In Now, Now, Louison, the artist Louise Bourgeois’s friend Jean Frémon has compiled a solitary, meandering monologue ... a sensitive portrait of a woman whose struggle for self-definition came to drive her artistic practice.
... [a] perfectly pitched medley of fact and fiction ... It is this distinctive voice that Cole Swensen’s whimsical translation emulates, leaving the occasional phrase untouched, all the better to get inside the head of someone living between two worlds.
The book makes fast work of closing the second-person doors which might lead to pedantic rhetoric, a story which might exclude the reader, or a story which might feel too precious. Precious, this book is not; the 'you' speaks with a rancor and confidence which we have Swensen to thank for in the English translation, which glitters with humor ... In a poorly written book, a man writing from a woman’s perspective would be something to be upset about perhaps on Twitter. But this book, and its translation, are both so exquisitely done, exceedingly so. I am not indignant, I am not mad. I am happy for the questions this book raises. Its rejection of the traditional biography structure reflects the messy complexities of nonfiction writing in translation, and for that, I really like this very small book.
... isn’t so much 'about' French-American artist Louise Bourgeois — her life or her work — as an attempt to channel the artist on the page ... [Frémon's] performance of Bourgeois’s voice is sometimes uncomfortable ... a lively English translation by Cole Swensen is fun, compulsive reading.
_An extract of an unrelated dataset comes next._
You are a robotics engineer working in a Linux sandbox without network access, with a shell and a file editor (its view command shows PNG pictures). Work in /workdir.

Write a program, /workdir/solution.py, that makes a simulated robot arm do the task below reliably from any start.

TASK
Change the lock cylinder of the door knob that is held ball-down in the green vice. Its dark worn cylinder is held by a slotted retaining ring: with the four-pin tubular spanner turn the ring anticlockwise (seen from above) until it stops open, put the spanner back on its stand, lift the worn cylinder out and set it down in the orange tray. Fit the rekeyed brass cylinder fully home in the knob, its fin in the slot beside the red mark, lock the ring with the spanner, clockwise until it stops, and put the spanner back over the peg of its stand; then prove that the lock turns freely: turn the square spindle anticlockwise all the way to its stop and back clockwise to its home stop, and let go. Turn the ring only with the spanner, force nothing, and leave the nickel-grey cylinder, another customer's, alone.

A novel with no plot and little story, it feels part of a French experimental tradition, though that makes it sound too airless and intellectual for what is a strange, exuberant tale told via stream of consciousness ... as a character, Bourgeois remains more a device than an inhabited woman who was earthy, psychologically shattered in some ways, but a shattering artistic powerhouse. This Bourgeois lacks depth, will, flesh, and even desire. She’s the author’s puppet and even when charming, it’s off-putting ... Frémon’s book is a charming frolic. But for Bourgeois and her formidable voice, look to her art.